La comprensione sempre migliore dei rapporti patogenetici del carcinoma a cellule renali ha contribuito allo sviluppo di nuovi farmaci. Questi interferiscono in modo specifico con le vie di segnalazione di VEGF, PDGF e mTOR. Negli ultimi anni, sono state sviluppate anche terapie che indirizzano il sistema immunitario a combattere i tumori. A che punto siamo con il mRCC oggi? Cosa dicono le attuali linee guida?
Il carcinoma a cellule renali è relativamente raro in Svizzera, con un’incidenza di circa 950 casi e l’1,8% dei decessi per cancro all’anno. Gli uomini sono colpiti molto più spesso delle donne (67,9% contro 32,1%) e circa un terzo dei pazienti presenta già metastasi locali o a distanza al momento della diagnosi [1]. In circa il 25% dei pazienti con malattia localizzata, si verificano metastasi a distanza dopo una nefrectomia con finalità curativa [2].
Tra i numerosi sottotipi, il carcinoma renale a cellule chiare è il più comune, rappresentando il 70-75% dei casi, ed è associato all’inattivazione dei geni Von Hippel-Lindau (VHL), con conseguente aumento dell’attività del fattore indotto dall’ipossia (HIF) e, in ultima analisi, alla sovraespressione del fattore di crescita endoteliale vascolare (VEGF) e del fattore di crescita derivato dalle piastrine (PDGF) [3,4]. L’attività di HIF può anche essere potenziata dalla via di segnalazione Mammalian Target of Rapamycin (mTOR) [5]. La comprensione di queste relazioni ha contribuito in modo significativo allo sviluppo di nuovi farmaci che interferiscono in modo specifico con le vie di segnalazione di VEGF, PDGF e mTOR (Fig. 1).
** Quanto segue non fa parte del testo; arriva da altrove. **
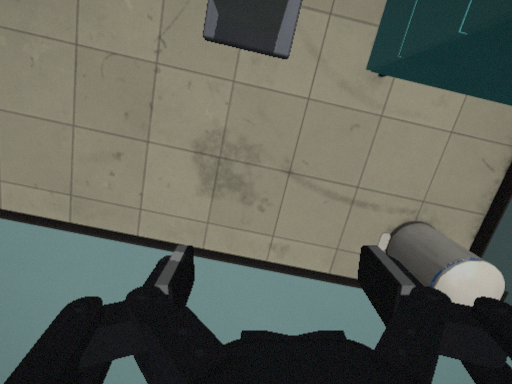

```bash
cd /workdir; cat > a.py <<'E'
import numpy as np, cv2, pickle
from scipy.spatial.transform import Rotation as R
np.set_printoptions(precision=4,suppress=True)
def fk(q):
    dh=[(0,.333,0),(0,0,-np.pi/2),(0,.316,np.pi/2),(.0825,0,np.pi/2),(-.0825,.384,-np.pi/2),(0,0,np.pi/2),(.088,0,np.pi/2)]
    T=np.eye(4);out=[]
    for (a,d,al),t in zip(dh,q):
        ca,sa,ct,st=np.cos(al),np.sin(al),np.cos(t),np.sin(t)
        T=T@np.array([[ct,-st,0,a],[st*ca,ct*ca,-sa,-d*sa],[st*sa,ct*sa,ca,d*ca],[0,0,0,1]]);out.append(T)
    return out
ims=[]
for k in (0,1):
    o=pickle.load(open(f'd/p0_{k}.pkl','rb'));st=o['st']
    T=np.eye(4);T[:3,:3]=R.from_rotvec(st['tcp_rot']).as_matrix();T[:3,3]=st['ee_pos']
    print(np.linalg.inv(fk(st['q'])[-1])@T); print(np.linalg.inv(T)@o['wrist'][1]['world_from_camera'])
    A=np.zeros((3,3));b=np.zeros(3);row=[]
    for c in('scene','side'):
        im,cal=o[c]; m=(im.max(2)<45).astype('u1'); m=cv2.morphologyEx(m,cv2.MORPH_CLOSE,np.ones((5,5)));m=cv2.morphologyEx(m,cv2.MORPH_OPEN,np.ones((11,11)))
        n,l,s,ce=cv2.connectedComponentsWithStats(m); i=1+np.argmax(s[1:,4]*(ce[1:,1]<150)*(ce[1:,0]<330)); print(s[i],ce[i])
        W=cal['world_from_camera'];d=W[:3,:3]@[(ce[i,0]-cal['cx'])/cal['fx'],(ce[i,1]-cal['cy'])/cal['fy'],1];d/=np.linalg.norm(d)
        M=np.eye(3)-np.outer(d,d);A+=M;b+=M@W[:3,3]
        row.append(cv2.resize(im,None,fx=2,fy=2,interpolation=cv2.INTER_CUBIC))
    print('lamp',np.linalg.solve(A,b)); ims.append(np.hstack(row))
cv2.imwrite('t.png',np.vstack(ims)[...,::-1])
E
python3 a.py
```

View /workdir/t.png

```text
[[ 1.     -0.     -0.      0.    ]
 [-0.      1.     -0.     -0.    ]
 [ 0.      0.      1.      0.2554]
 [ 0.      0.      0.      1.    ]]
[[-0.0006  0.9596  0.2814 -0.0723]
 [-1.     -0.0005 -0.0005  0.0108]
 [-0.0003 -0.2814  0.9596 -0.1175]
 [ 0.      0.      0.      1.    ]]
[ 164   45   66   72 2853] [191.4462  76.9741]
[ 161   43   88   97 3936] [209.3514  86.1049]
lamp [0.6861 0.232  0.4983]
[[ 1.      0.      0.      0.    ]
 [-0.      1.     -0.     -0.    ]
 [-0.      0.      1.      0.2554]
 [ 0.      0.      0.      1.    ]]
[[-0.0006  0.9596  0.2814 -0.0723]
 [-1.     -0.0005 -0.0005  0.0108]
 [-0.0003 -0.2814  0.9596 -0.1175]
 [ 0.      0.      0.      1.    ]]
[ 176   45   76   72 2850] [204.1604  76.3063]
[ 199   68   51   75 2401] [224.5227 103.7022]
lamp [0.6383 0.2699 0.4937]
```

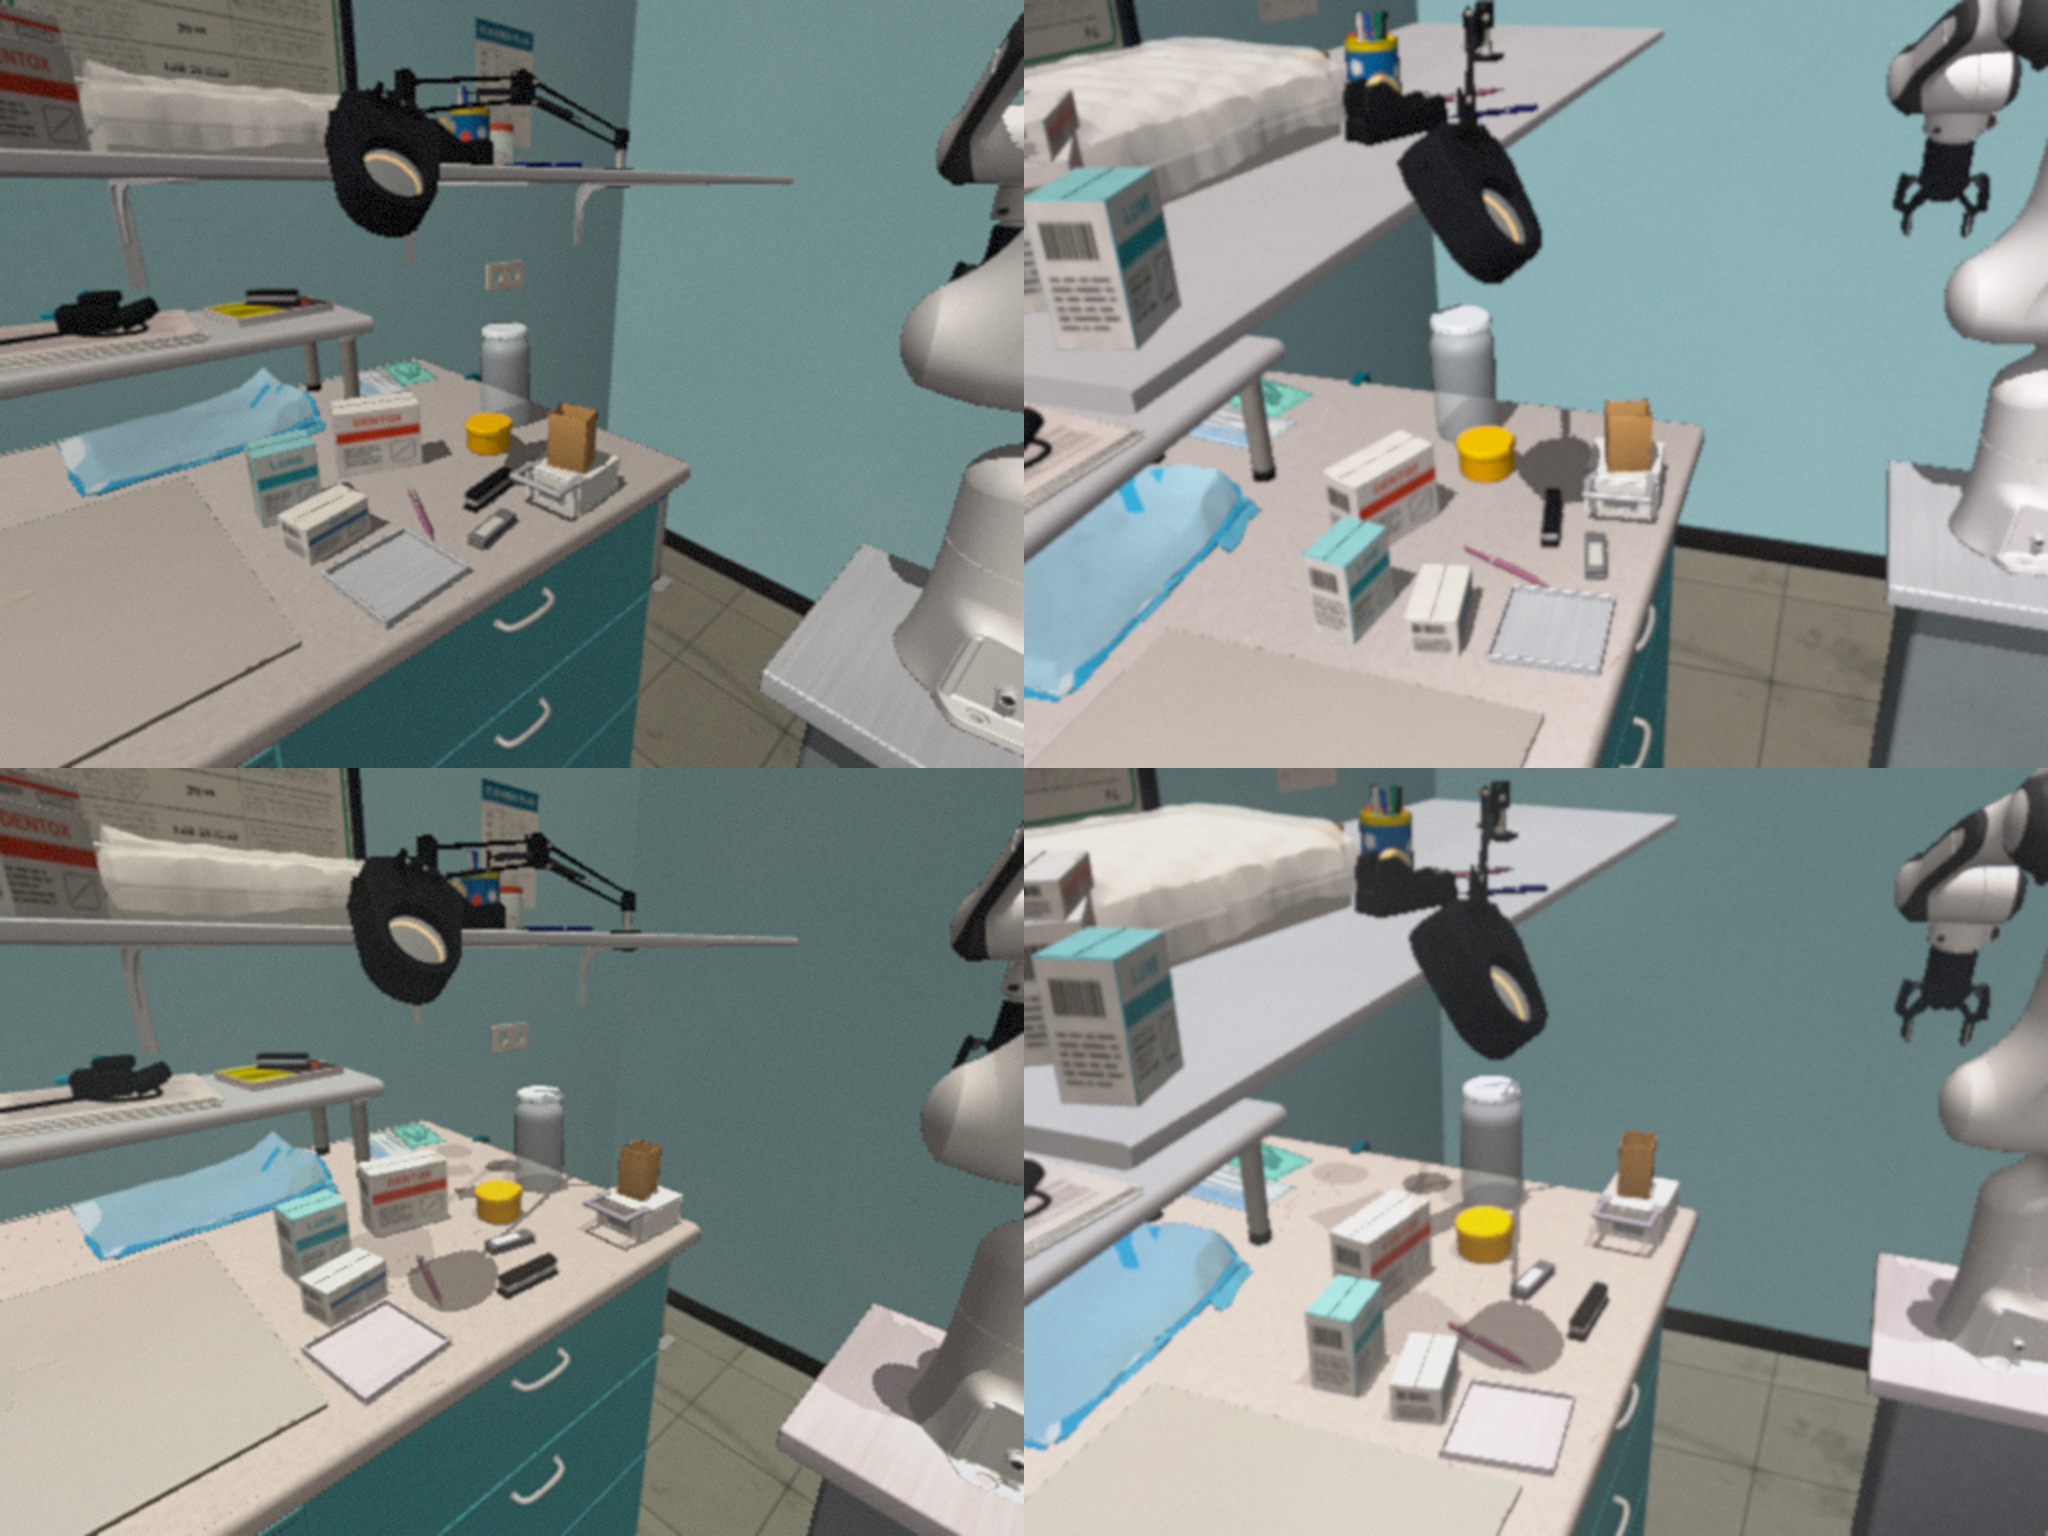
Negli ultimi anni, sono state sviluppate anche terapie che indirizzano il sistema immunitario a combattere il tumore. L’espressione di CTLA-4 e PD-1 da parte delle cellule T attivate porta a una riduzione dell’attività delle cellule T in diverse fasi della risposta immunitaria. L’anticorpo monoclonale anti-CTLA-4 (mAB) ipilimumab e il mAB anti-PD-1 nivolumab contribuiscono a indurre un’efficace risposta antitumorale delle cellule T bloccando questi recettori di checkpoint [6].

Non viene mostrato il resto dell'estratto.